While I hope you will throw money at this — lots of money — I'd say that you should get more for your dollar in this arena than you will in a lot of others.
B. Brooks: The one thing I would also say, John, building on that: because there's so much going on internationally, there's no reason why you should reinvent the wheel. It's actually building and taking what's already there. Many of the gestalts have already been developed. It's about deciding what you want to do and what you want to recommend and then going and building around that. You know, there are people like ourselves…. Countries like ourselves would be delighted to work with B.C. in that notion.

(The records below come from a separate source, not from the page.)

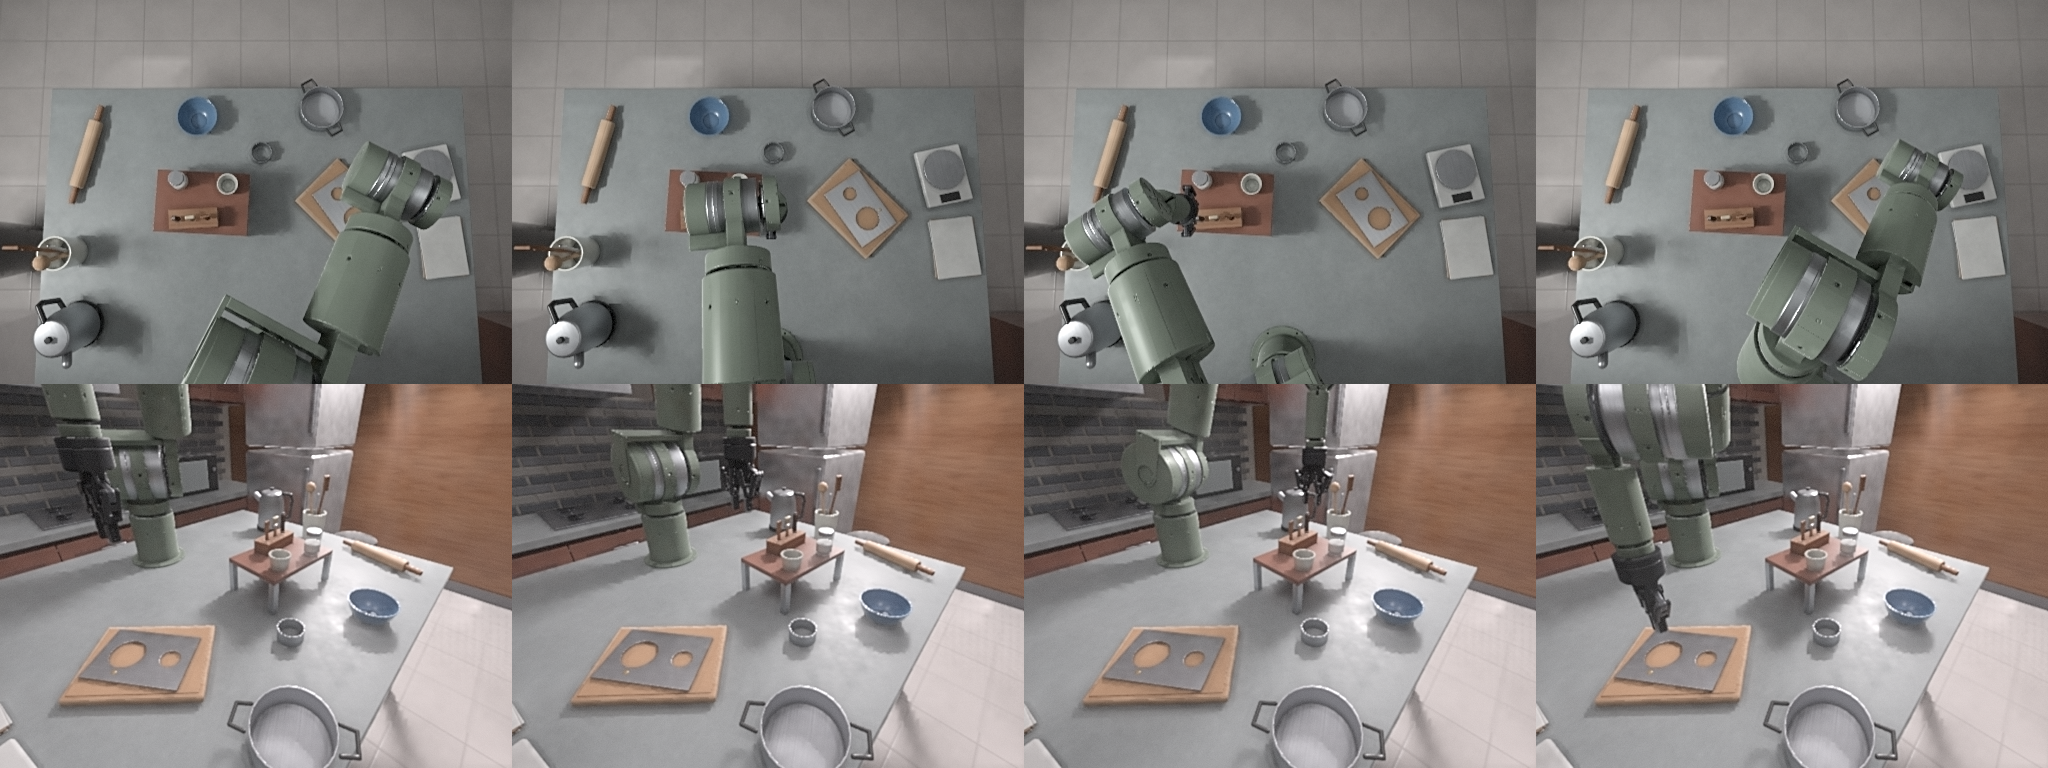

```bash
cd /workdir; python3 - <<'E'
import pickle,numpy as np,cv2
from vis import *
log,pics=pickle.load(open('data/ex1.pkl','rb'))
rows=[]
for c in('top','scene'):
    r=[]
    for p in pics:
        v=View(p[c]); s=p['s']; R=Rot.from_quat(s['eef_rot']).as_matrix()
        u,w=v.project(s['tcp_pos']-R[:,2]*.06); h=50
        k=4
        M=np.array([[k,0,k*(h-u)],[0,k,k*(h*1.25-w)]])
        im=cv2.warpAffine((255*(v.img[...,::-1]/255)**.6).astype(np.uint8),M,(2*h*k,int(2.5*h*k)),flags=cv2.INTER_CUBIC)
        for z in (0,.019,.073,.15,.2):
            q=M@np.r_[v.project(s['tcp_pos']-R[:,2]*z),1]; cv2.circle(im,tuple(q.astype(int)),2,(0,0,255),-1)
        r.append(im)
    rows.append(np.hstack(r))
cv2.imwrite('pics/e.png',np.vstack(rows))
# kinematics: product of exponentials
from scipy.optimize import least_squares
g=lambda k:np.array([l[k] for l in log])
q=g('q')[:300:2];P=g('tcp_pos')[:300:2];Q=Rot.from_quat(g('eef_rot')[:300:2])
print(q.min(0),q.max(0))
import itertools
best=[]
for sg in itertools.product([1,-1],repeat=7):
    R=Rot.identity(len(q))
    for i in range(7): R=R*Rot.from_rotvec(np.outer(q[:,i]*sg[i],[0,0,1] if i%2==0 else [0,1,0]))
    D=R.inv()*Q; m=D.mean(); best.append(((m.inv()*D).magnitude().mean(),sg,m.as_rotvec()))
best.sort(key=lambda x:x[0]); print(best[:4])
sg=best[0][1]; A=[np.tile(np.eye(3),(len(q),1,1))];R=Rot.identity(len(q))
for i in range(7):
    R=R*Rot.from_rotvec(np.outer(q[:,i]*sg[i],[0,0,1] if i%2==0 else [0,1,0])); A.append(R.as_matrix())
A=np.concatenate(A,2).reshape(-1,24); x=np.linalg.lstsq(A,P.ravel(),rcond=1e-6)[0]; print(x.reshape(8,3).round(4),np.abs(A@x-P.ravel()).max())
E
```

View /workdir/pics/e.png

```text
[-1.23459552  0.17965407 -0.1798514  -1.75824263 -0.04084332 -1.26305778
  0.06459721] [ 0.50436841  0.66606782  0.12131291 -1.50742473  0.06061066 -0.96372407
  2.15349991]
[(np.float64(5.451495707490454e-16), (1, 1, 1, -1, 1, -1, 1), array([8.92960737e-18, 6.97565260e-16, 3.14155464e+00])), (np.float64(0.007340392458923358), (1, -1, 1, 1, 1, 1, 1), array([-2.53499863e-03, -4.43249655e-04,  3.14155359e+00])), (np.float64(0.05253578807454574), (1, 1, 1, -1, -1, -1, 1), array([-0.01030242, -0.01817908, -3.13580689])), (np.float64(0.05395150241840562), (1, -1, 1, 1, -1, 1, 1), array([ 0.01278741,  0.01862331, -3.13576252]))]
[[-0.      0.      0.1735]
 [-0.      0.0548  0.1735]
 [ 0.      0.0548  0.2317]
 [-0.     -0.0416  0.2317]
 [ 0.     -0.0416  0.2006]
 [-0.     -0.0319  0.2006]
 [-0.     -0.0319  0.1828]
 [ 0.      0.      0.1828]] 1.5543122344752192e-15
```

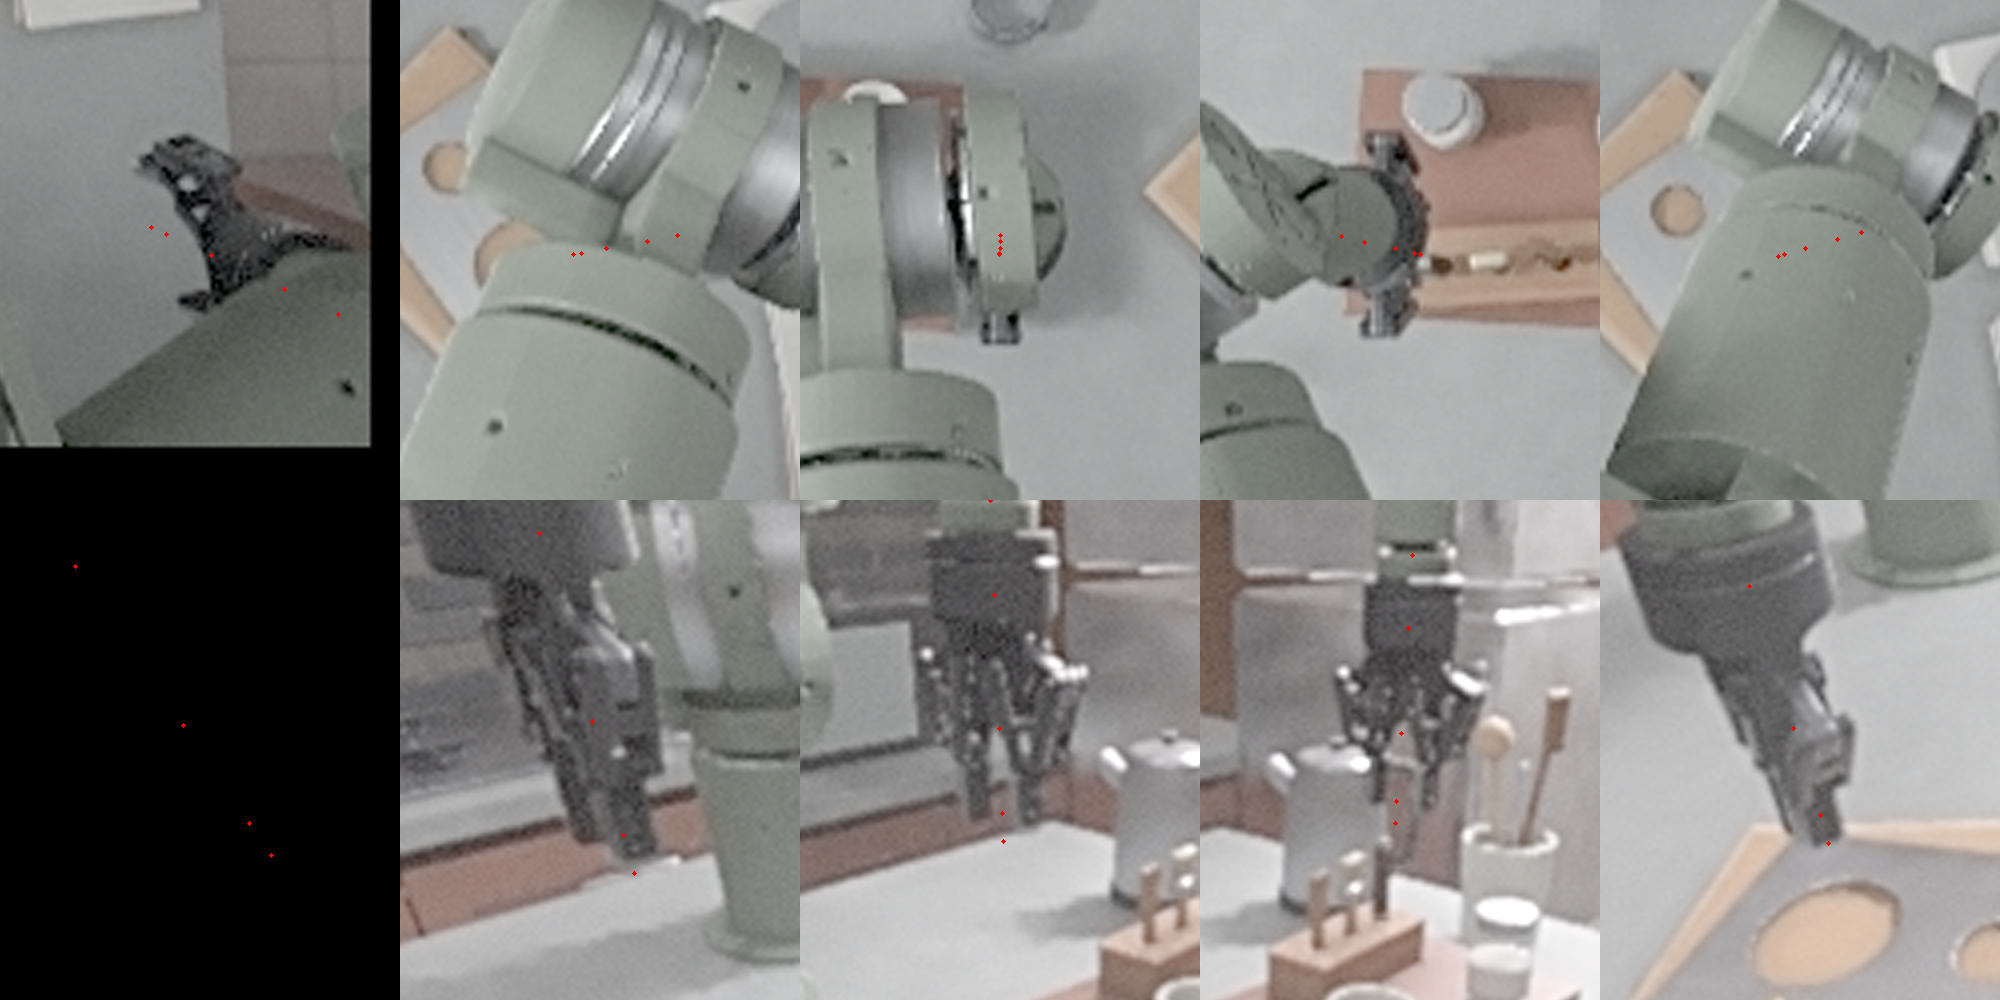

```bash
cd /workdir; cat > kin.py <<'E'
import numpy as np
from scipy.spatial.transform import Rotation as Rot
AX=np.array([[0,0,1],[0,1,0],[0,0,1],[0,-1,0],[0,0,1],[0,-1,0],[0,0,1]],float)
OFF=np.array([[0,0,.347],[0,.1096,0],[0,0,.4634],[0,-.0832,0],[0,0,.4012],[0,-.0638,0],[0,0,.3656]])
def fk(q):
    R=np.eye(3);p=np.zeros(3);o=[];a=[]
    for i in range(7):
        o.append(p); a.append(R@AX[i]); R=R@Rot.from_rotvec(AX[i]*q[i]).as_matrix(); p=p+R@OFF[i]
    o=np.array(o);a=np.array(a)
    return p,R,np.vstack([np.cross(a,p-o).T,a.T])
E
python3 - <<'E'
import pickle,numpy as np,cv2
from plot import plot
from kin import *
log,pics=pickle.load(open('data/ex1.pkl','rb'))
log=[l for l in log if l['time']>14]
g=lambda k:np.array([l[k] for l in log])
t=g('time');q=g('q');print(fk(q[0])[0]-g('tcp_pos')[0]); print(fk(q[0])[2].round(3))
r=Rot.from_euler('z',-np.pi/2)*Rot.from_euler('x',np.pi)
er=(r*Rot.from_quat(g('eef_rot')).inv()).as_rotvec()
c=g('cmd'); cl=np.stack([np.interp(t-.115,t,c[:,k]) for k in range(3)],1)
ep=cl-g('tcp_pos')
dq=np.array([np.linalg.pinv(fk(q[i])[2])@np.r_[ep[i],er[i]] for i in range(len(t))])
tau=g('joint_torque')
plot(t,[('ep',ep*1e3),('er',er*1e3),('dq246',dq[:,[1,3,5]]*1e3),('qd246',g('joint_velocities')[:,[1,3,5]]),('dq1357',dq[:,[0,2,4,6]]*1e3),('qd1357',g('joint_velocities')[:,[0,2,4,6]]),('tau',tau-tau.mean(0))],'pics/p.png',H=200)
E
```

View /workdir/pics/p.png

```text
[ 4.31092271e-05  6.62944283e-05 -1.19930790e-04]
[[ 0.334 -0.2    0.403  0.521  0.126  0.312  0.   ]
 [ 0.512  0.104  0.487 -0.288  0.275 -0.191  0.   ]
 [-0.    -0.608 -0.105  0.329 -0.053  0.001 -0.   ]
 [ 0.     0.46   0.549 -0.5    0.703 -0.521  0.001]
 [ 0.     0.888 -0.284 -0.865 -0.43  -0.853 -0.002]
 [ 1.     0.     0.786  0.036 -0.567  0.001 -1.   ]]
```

J. Nuraney (Chair): That was one of the reasons why we invited all of you here today, so that we can learn and not reinvent the wheel.
Once again, on behalf of the committee, I want to thank all of you for being here: Dr. Wood, Barry Brooks, Satya. We have enjoyed the morning and afternoon sessions enormously and have learned quite a bit. We're going to sit down and digest to make sure that we have understood what we have heard today. Don't be surprised if any one of us gives you a call to assist us in making our final report and final recommendations. I hope that you would oblige.
The meeting is adjourned.
The committee adjourned at 4:58 p.m.